Понаблюдав, как они мечутся в подсвеченной зеленоватой воде, Астафьев побарабанил пальцами по стеклу, прощаясь, вернулся в кресло и велел соединить его с Мирославом Корчиньским. Один из нескольких десятков переводчиков, круглосуточно дежурящих специально для подобных случаев, доложил о своей готовности приступить к работе.

– Приступайте, – разрешил Астафьев.

Трубку он держал в левой руке, а правую, сжатую в кулак, положил на стол, что позволяло ему чувствовать себя увереннее.
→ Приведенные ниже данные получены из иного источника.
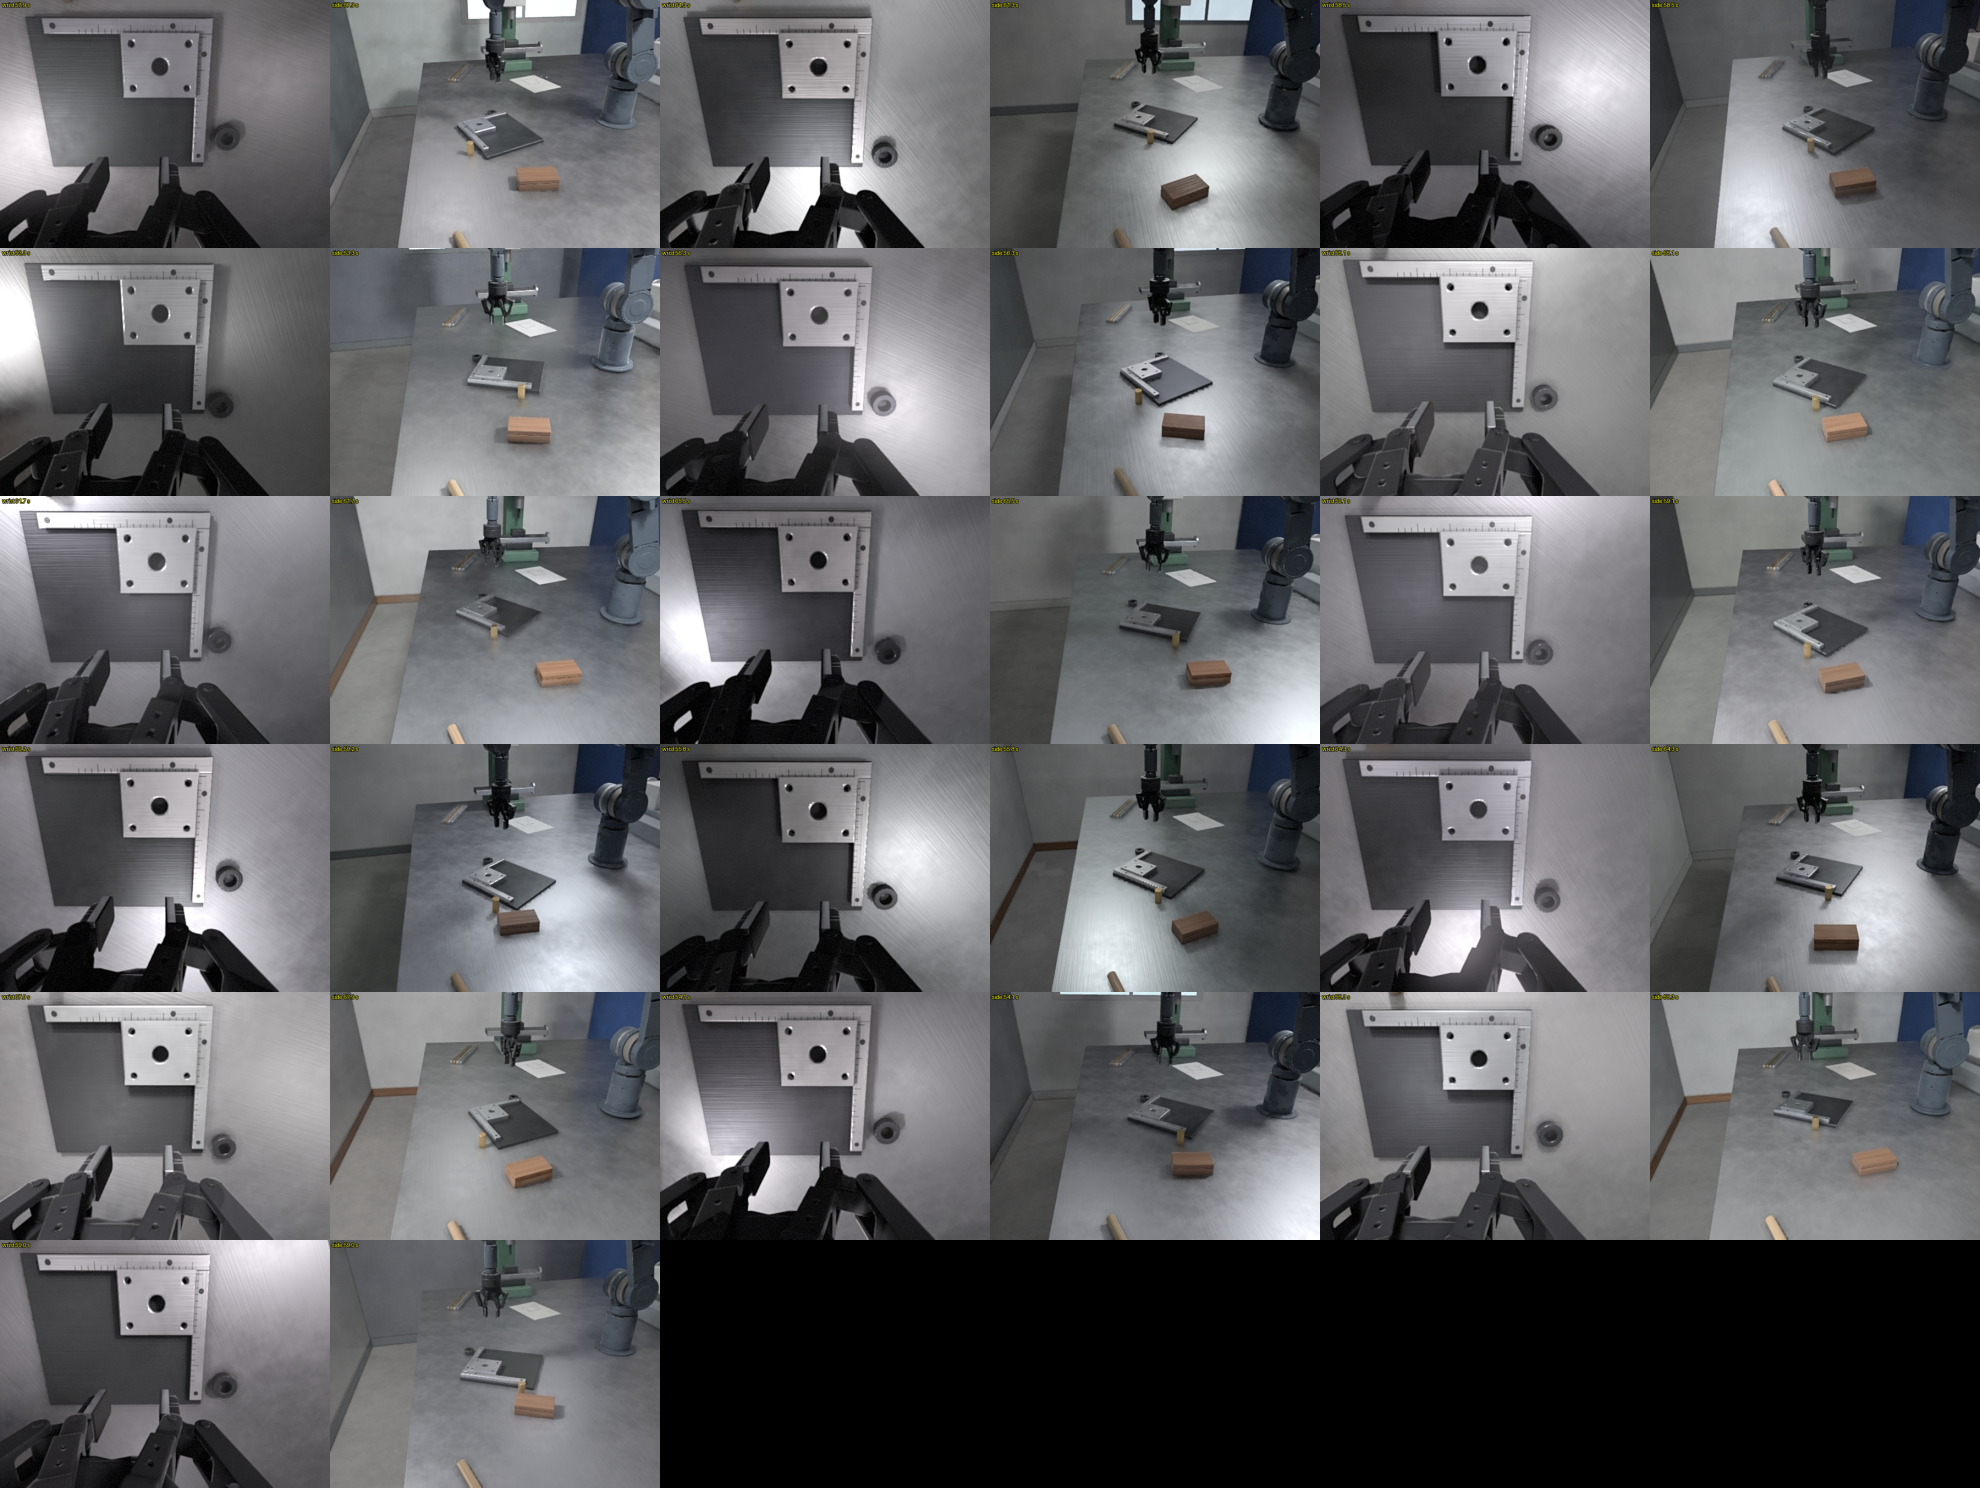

Его покатые плечи тяжелоатлета были расправлены, шейные позвонки удерживали массивную курчавую голову в горделивом положении. Услышав ответ на другом конце провода, Анатолий Дмитриевич поздоровался:

– Доброе утро, господин Корчиньский. Надеюсь, вы не против моего неожиданного звонка? Я хотел бы переговорить с вами неофициально, по-свойски, как подобает добрым соседям.

– О чем вы хотите побеседовать, господин Астафьев? – осведомился Корчиньский настороженным тоном. – Я ведь пока не президент и уже не премьер-министр, так что даже не знаю, чем могу быть вам полезен.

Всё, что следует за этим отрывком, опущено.